Ingredients:
- 4 Tablespoons All-Purpose (Plain) Flour
- 4 Tablespoons Granulated Sugar
- 2 Tablespoons Unsweetened Cocoa Powder (Dutch-processed recommended)
- 1/4 teaspoon Baking Powder
- Small Pinch Fine Sea Salt
- 3 Tablespoons Milk (Whole milk preferred)
- 1 1/2 Tablespoons Neutral Vegetable Oil
- 1/2 teaspoon Vanilla Extract
- 1 Tablespoon Chocolate Chips or Chunks (Optional, for molten core)
Instructions:
- Combine the Flour, Sugar, Cocoa Powder, Baking Powder, and Salt directly into your chosen microwave-safe mug.
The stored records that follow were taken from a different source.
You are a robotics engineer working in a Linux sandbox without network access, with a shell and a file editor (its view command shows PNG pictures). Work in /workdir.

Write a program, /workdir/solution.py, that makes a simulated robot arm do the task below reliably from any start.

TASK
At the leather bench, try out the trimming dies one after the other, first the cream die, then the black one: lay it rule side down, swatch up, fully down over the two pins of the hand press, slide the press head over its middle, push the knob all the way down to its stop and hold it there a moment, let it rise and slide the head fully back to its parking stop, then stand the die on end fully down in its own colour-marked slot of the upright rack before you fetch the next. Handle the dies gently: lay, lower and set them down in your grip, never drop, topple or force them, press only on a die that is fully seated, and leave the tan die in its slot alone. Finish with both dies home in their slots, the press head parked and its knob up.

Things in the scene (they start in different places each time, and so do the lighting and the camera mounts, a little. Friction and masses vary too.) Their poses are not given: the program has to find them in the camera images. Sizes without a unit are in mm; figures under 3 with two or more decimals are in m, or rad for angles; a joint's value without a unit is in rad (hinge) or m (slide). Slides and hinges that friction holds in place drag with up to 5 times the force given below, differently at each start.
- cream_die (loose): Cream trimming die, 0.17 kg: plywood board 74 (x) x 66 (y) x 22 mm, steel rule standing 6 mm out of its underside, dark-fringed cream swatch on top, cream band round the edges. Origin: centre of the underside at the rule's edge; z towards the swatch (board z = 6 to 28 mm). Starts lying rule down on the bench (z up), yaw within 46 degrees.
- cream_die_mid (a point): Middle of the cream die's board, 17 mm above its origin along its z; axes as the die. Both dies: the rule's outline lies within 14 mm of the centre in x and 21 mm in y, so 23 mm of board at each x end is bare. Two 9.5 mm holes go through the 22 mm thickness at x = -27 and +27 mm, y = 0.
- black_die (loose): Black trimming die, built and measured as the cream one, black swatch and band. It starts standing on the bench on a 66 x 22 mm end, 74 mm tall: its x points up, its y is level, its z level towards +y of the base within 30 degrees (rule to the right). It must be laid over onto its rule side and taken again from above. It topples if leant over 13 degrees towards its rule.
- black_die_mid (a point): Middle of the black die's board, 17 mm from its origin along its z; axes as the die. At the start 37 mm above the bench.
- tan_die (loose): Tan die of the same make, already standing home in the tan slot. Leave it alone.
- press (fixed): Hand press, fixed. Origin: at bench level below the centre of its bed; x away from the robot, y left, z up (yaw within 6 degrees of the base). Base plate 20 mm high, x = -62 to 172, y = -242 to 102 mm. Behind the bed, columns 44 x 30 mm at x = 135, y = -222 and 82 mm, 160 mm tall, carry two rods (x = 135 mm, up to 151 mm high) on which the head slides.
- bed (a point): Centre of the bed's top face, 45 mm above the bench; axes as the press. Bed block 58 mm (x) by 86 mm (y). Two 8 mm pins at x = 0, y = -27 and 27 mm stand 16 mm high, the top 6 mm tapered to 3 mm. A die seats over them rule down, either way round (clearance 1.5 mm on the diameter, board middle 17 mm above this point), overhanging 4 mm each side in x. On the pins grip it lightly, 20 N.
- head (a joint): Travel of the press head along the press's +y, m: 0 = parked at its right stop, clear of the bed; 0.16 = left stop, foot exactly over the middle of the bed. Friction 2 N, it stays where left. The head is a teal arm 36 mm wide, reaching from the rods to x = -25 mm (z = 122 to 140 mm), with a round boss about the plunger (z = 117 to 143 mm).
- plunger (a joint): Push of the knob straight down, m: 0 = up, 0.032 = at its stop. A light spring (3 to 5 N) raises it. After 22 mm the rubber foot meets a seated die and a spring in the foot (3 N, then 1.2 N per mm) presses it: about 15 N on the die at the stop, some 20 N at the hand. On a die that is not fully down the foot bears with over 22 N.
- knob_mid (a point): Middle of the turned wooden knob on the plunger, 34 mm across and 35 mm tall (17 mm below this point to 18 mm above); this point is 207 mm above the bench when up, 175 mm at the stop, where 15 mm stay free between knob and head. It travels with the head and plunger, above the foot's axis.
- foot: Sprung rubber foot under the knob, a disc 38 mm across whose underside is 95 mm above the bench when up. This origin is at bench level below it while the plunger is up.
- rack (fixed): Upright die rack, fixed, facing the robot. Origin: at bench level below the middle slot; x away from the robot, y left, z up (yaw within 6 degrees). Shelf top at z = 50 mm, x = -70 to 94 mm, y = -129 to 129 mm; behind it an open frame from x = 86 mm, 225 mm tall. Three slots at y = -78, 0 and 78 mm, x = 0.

Use a small whisk or fork to thoroughly incorporate the dry ingredients, ensuring there are no visible streaks of baking powder or large lumps of cocoa.
- Add the Milk, Vegetable Oil, and Vanilla Extract to the dry ingredients in the mug. Gently fold and stir the mixture using the fork until just combined. Stop mixing the second all the dry flour is moistened. A few tiny lumps are fine and preferable to an over-mixed batter.
- If using Chocolate Chips or Chunks, press them into the very centre of the batter. Do not stir them in, as this creates the satisfying molten chocolate pool when cooked.
- Place the mug in the centre of the microwave. Cook on High power (1000W) for 60 to 75 seconds. The cake should look mostly set on the edges, but the very centre should still look slightly moist and wobbly (this ensures a fudgy texture).
- Carefully remove the hot mug and allow the mug cake to rest for 1 minute before serving. This brief resting period finishes the cooking process and allows the cake to set without drying out.